登録したデータによって分析が可能となり、利用者さんに合ったサービスやケアプランの立案などに対して活用することができます。
「ChatGPT」を用いてのデータベースの構築は個人情報の情報漏洩リスクが生じます。もちろん、「LIFE」に関しても厚生労働省が運営とはいえ、情報漏洩のリスクがないとは言い切れませんが、情報漏洩時の対応に関しては厚生労働省のほうが安全と言えます。そのため、こちらに関しては「LIFE」を利用することを推奨します。
1-3. AIチャットボットの開発
最後に、「AIチャットボットの開発」を見てみます。
利用者さんおよび利用者さんの家族が施設や事業所に対してサービスに関する質疑応答ができ、その対応に職員が拘束されないことは非常にメリットであります。しかし、開発にかかる費用が実際にどのくらい問い合わせが来ていて、その問い合わせにどのくらい職員の時間が拘束されているのかを分析し、採算を取った上でAIチャットボットを開発する必要があるのかの是非を考える必要があります。
2. 筆者の考える「ChatGPT」の活用方法
まず、介護施設においての日々の業務を「現場的業務」と「事務的業務」に切り分けましょう。
ここで言う「現場的業務」とは、送迎や食事・トイレ・入浴介助など毎日発生する業務と捉え、「事務的業務」とは、報告書の作成やメール対応などの業務と捉えます。
2-1. 現場的業務
基本的に「現場的業務」では、常に利用者さんと接してるため、「ChatGPT」を活用する場面は訪れにくいです。
しかし、多くの利用者さんがそれぞれ異なる曜日で利用していたり、新規の利用者さんが短期的に増えた場合は「利用者さんの情報」や「病気・症状」に関して情報や知識を求める場合があります。
「利用者さんの情報」については、「ChatGPT」が提案した「データベース構築と活用」を用いると、先述した通り、情報漏洩のリスクが高いため、使うことは推奨しません。
個人情報を外部に漏洩させないためにも、お手数ですが、紙ベースのケース記録を確認するか、もしくは施設内アクセスのみでデータ化された利用者さんの情報をモバイル端末などで確認することが、セキュリティ面において安全といえます。
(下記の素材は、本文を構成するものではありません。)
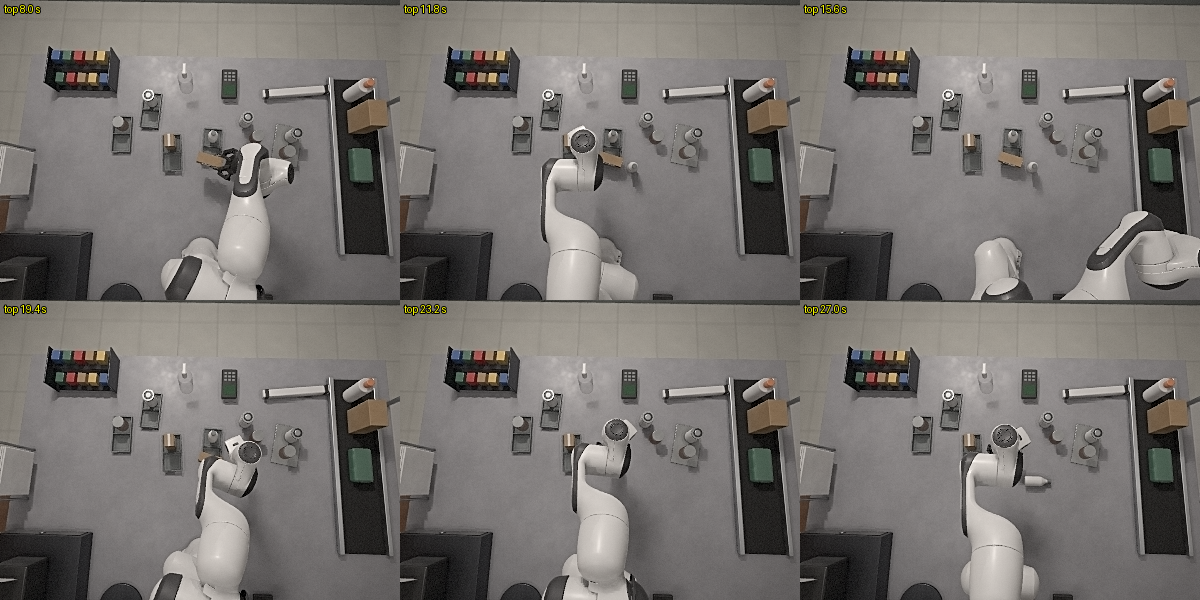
「病気・症状」については、「ChatGPT」を活用し、情報を取得することができます。また、「ChatGPT」とLINEであったり、「ChatGPT」と他ツール・アプリを組み合わせたシステムを構築することによって、施設側での管理が簡易的になり、思わぬ事故やリスクを回避することができるため、サービスの質の向上につながります。
2-2. 事務的業務
まず、介護士をはじめとした専門職による報告書(ヒヤリハットや事故報告、個別機能訓練加算など)の作成は、テンプレートや書き方指導があるとしても、人によって得手不得手があります。
例えば、キャリアや経験年数を積み重ねてもなかなか文章を作れなかったり、報告書を作成することはできても作成した文章の修正が必要であったりなど、人によって報告書の質は変わります。
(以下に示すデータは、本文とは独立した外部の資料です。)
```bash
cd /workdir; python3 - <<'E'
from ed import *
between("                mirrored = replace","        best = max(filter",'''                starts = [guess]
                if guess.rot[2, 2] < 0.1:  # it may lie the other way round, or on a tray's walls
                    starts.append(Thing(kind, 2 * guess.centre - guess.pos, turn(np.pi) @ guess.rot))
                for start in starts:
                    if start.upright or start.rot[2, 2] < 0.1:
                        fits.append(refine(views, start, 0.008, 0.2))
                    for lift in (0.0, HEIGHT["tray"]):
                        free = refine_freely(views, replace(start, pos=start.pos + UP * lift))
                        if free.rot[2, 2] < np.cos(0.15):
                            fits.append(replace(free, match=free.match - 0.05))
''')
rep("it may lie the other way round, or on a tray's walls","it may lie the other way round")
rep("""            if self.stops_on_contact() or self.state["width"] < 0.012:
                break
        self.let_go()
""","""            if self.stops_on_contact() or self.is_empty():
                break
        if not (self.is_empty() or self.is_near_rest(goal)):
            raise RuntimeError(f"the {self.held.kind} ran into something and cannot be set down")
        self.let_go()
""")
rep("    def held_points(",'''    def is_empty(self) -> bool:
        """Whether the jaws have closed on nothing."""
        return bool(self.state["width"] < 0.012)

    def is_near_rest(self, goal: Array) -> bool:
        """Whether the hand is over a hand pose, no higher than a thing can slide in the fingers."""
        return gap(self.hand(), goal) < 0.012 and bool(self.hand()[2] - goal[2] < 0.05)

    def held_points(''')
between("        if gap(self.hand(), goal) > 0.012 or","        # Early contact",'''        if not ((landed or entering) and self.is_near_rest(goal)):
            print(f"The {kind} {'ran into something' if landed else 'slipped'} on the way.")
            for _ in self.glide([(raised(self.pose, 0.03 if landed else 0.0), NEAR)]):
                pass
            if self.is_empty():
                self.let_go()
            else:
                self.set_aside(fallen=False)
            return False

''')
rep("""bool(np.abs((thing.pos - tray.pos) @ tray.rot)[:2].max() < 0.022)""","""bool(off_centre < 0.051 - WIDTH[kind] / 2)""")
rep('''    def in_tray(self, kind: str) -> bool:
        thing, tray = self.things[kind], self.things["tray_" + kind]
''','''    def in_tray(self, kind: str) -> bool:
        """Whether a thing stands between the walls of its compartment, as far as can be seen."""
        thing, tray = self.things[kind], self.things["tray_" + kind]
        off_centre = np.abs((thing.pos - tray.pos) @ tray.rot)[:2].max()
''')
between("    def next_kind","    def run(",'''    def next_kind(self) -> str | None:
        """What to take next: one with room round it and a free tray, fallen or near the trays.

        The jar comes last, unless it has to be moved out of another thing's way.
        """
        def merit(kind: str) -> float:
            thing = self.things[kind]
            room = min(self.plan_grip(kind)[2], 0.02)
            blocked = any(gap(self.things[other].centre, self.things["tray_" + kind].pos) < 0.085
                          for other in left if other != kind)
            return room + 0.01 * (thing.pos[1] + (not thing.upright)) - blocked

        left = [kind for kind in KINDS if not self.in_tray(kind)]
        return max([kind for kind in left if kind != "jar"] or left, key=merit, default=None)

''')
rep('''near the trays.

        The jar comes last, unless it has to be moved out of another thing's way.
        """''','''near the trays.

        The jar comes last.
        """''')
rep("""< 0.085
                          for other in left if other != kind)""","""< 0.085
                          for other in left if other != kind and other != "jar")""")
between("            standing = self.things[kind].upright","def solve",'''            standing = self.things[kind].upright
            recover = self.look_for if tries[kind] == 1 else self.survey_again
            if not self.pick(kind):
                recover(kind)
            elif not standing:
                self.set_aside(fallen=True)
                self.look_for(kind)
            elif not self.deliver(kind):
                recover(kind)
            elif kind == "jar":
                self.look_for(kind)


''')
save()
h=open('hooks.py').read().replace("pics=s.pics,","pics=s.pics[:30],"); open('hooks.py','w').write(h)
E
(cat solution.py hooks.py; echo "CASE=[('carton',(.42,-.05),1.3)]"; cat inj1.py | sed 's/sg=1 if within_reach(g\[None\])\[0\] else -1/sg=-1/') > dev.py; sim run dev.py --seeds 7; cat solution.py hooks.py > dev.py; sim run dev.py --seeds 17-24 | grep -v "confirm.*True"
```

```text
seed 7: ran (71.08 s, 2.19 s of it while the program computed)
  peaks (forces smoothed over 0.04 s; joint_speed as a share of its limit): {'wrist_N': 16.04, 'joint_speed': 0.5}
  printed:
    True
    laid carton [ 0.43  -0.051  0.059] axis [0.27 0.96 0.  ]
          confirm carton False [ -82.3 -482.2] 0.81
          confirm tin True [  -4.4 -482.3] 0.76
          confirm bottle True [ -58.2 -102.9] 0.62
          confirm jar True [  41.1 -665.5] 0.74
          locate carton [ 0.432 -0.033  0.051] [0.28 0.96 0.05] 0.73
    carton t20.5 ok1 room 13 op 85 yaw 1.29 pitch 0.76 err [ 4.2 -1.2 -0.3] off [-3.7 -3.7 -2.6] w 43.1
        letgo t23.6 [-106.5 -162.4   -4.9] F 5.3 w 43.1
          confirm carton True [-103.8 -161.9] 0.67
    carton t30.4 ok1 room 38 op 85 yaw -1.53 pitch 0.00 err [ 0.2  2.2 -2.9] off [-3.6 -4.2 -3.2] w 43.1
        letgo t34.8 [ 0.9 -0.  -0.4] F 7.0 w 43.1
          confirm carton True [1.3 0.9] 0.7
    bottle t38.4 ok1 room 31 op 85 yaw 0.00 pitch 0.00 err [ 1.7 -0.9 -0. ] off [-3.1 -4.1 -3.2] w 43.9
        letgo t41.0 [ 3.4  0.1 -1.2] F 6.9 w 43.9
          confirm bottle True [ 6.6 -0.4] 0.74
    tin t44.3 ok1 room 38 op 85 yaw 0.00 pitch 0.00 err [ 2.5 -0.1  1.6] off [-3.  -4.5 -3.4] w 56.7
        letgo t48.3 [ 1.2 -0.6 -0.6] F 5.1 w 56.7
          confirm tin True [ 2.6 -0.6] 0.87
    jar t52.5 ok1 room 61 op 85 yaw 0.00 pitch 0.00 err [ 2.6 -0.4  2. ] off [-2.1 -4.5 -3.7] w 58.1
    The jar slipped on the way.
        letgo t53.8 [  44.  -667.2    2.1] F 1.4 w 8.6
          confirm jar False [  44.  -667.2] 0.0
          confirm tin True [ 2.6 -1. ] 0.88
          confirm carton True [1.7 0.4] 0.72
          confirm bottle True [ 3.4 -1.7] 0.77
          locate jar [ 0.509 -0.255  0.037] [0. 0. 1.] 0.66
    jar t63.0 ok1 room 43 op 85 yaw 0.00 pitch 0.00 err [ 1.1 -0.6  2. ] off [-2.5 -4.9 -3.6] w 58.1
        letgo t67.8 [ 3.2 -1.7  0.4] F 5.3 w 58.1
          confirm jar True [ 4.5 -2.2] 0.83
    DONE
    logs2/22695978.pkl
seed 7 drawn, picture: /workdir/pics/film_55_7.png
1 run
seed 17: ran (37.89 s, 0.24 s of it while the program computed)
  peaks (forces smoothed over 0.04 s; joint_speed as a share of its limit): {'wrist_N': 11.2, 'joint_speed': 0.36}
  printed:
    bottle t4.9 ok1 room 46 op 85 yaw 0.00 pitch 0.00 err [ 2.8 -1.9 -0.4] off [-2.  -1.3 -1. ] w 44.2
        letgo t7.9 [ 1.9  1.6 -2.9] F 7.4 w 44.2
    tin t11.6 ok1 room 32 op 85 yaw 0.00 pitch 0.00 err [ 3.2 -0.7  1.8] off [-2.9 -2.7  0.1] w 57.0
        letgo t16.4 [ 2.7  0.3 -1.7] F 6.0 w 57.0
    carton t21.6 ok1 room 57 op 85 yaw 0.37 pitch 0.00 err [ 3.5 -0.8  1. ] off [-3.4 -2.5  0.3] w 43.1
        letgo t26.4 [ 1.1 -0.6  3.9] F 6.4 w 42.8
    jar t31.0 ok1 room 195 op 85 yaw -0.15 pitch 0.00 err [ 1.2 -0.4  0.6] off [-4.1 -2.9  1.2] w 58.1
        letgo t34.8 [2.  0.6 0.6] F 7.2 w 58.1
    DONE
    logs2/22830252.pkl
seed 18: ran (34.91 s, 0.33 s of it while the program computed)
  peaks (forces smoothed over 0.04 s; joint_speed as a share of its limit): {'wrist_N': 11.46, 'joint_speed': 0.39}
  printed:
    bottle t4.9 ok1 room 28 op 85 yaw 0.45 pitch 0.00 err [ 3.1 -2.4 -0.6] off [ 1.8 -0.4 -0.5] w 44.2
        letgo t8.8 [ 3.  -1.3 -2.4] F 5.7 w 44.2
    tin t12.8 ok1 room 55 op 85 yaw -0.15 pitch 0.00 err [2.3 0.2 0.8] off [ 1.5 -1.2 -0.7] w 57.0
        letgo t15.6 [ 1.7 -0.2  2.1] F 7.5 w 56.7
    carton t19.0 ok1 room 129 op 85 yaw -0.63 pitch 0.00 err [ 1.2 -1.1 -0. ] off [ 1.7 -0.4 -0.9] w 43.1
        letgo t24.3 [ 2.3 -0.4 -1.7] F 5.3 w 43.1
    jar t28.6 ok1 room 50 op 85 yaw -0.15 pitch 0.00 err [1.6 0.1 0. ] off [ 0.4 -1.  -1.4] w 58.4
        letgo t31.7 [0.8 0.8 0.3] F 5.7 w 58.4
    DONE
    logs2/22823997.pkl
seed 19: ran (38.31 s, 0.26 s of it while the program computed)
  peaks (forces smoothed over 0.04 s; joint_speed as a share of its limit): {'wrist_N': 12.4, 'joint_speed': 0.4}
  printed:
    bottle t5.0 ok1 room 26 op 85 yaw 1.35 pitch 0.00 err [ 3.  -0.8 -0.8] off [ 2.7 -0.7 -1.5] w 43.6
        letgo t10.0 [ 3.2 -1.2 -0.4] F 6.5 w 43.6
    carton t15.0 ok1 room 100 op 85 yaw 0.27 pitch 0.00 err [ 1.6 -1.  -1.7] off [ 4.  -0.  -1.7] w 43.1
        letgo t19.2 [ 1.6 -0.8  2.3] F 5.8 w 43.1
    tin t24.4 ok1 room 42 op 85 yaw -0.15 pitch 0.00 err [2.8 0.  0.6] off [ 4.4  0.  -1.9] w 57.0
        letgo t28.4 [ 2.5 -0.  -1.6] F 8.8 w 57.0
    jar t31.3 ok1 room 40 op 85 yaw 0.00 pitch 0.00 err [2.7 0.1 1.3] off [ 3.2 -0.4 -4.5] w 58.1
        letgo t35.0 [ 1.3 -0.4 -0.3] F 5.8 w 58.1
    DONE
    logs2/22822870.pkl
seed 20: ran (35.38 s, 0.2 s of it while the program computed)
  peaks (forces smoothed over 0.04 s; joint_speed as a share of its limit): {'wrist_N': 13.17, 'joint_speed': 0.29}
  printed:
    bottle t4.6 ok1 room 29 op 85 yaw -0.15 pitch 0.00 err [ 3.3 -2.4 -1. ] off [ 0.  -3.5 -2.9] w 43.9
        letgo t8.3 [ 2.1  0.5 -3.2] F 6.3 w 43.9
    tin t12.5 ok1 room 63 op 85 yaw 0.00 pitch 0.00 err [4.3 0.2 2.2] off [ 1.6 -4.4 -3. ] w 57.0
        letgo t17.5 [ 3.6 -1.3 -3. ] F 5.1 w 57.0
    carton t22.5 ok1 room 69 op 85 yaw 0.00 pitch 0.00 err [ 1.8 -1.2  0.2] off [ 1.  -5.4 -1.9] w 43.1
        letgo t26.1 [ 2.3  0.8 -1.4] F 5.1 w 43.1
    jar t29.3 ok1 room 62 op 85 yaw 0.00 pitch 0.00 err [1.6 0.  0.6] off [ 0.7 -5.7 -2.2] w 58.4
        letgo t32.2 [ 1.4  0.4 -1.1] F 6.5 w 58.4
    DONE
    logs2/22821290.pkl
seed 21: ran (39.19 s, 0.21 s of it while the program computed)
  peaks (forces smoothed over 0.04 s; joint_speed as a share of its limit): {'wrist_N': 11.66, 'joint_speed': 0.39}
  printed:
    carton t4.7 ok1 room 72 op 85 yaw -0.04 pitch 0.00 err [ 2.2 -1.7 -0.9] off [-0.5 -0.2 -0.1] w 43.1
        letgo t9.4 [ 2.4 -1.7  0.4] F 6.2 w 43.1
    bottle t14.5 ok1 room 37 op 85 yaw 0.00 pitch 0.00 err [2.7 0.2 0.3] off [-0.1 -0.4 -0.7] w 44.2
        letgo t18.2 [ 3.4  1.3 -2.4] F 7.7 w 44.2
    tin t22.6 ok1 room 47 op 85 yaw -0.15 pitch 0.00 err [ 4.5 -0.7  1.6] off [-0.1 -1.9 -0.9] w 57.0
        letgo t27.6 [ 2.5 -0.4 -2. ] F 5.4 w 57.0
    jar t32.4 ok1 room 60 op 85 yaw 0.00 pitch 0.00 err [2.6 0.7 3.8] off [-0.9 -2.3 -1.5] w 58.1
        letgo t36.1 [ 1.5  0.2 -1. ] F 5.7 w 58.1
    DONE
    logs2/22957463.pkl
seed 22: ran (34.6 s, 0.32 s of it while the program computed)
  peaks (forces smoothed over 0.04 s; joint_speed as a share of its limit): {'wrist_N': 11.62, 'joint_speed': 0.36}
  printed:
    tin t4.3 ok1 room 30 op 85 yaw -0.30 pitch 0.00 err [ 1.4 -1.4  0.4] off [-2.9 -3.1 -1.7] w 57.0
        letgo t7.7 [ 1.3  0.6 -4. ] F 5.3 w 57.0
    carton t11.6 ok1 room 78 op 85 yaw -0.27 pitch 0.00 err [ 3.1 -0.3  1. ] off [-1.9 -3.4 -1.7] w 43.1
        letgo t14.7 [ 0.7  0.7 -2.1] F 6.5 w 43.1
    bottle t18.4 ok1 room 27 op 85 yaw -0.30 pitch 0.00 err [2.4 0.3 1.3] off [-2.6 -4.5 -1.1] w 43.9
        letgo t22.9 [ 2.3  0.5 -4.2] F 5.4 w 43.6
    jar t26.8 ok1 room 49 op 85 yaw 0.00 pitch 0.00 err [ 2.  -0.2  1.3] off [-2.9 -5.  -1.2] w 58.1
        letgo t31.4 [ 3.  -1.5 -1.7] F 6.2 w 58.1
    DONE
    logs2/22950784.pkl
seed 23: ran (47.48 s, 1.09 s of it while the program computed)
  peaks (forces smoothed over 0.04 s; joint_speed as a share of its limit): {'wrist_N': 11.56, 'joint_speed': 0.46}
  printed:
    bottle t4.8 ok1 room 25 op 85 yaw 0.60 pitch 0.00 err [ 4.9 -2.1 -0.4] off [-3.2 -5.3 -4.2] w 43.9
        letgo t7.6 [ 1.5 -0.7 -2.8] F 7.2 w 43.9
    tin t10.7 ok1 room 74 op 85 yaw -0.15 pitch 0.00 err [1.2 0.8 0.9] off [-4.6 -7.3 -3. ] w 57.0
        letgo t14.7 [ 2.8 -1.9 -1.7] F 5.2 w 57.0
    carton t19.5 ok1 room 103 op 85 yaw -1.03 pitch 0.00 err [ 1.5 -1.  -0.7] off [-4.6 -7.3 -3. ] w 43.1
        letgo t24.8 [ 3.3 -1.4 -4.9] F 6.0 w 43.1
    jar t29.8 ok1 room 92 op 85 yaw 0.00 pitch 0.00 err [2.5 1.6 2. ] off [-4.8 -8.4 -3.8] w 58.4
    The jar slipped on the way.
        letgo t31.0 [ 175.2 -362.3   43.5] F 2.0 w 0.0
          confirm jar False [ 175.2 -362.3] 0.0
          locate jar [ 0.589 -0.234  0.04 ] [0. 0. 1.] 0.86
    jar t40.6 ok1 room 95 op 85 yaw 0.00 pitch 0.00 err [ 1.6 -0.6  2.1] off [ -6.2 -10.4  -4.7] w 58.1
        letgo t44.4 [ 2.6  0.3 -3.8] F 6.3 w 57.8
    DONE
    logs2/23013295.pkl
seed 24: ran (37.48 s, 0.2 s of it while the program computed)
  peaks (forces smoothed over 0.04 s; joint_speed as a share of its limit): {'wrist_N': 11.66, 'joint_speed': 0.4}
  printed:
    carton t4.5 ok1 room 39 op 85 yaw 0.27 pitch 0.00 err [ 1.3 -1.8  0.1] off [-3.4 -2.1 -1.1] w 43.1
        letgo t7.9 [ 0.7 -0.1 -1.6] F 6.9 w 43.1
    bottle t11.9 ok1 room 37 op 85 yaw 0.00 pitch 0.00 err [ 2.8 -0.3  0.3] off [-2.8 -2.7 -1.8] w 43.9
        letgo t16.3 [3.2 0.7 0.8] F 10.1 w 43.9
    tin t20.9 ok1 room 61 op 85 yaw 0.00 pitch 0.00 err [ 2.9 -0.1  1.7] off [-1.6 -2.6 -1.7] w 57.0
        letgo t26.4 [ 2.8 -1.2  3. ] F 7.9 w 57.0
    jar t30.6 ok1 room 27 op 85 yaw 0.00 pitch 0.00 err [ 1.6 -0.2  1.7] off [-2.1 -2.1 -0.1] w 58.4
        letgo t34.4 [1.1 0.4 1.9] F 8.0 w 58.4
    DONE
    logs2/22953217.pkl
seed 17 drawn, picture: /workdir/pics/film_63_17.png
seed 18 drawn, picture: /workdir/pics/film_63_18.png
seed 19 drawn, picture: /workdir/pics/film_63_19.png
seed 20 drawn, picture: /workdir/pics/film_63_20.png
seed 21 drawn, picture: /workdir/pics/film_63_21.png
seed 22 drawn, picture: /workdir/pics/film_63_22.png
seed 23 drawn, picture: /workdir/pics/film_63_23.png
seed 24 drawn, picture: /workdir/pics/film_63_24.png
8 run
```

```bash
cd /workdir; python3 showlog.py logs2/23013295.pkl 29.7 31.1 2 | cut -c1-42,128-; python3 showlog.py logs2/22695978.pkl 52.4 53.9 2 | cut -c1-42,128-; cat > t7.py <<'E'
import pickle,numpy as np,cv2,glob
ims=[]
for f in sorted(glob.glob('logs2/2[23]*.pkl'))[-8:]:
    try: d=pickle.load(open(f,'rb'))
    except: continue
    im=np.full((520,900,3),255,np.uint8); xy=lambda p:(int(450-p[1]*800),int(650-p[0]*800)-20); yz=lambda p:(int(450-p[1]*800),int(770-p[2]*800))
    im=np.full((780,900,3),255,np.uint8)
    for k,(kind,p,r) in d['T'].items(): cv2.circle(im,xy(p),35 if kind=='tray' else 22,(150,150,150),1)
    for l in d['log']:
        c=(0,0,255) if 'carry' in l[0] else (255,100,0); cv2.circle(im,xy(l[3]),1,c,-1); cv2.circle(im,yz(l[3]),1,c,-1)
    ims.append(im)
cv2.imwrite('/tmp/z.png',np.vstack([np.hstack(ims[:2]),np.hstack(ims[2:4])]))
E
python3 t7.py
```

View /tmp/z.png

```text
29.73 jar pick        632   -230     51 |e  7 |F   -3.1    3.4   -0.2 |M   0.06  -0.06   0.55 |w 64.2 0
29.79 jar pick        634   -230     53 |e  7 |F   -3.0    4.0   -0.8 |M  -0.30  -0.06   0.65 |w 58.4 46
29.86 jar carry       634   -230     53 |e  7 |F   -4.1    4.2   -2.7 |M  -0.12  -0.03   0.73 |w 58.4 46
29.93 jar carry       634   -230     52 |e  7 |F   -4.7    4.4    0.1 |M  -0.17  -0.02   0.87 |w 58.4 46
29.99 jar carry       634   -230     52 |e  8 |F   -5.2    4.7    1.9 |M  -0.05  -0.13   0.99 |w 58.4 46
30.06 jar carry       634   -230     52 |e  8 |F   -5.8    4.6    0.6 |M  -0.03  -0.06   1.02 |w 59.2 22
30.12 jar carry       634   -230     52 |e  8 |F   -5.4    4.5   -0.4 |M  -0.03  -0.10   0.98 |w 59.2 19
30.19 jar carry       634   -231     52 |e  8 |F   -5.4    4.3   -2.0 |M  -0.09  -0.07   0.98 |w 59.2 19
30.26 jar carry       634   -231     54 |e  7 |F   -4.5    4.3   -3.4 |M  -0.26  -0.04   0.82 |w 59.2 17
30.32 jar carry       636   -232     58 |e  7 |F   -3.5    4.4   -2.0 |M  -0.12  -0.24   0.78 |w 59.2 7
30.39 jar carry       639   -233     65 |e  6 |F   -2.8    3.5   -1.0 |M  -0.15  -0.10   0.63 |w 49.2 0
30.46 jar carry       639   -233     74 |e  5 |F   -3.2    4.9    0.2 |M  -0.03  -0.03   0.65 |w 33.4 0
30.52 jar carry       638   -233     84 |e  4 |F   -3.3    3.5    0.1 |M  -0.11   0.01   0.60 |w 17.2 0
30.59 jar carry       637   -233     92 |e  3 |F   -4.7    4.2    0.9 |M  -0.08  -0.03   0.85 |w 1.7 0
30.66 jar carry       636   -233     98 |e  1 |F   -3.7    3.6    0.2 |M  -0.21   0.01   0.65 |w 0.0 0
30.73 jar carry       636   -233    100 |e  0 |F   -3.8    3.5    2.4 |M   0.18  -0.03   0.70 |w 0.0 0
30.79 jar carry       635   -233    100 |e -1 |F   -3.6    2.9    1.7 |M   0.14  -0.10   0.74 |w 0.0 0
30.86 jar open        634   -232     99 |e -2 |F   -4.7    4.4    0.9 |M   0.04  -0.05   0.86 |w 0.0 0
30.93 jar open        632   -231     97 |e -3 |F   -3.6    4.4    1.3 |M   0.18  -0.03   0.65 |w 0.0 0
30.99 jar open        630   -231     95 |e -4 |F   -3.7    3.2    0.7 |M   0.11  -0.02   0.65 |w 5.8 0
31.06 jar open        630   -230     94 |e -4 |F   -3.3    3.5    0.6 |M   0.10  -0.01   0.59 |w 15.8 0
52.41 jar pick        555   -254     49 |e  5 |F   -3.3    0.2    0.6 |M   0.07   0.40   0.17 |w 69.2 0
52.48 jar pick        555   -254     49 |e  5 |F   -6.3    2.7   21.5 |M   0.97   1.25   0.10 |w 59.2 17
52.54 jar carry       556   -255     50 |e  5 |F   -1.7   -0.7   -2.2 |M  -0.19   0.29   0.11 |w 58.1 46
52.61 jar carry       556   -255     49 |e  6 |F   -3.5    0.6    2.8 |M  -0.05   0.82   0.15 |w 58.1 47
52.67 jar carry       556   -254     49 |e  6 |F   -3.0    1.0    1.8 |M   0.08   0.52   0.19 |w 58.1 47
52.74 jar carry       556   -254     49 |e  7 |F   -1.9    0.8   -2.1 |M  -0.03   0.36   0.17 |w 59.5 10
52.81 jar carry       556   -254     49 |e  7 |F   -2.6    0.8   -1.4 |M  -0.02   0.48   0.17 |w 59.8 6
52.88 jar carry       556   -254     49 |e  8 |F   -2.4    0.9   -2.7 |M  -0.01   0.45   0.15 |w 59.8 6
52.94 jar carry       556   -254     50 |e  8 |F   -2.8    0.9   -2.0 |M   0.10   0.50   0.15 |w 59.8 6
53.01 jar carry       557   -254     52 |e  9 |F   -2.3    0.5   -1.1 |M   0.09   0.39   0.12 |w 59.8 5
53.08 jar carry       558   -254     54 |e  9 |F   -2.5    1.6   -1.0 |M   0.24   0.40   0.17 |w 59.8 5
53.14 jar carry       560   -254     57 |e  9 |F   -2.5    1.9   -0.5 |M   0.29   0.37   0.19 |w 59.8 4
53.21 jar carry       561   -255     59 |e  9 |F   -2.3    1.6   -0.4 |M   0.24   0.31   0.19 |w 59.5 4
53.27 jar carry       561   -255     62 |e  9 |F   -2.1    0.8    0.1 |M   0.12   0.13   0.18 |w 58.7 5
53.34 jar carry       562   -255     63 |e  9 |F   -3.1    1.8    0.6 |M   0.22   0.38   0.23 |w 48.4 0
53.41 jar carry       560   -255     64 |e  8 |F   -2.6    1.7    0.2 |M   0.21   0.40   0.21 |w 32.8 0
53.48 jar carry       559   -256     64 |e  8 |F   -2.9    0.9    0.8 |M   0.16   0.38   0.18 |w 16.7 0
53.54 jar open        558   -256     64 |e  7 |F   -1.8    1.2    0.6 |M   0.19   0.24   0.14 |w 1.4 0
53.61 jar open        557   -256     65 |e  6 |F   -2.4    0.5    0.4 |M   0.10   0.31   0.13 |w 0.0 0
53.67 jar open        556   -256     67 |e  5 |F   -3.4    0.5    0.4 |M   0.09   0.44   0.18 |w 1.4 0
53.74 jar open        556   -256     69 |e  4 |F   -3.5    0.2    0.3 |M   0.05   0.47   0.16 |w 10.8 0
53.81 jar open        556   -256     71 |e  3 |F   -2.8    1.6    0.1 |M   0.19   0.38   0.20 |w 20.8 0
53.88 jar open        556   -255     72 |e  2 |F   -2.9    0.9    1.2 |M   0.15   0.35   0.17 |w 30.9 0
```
しかし、「ChatGPT」を活用することで文章レベルを統一でき、施設における報告書の質を一定基準に図ることが可能となります。
メール対応に関しても、メールの文章を考える時間を削減でき、かつ、報告書と同様に安定した質を保った文章を作成することができます。
また、新卒職員や中途採用職員への指導に関しても、「ChatGPT」を活用することによって、指導に対する業務工数を削減することも可能であり、業務の効率化を図ることができます。
まとめ
今回は介護・福祉業界について書いていこうと思いましたが、介護業界についての内容が思った以上に膨らんだため、限定させていただきました。
「ChatGPT」とサービス・アプリを組み合わせたシステムも少しずつ開発し始めているため、そちらについてもいつか書けたらと思います。
ご高覧いただきありがとうございました。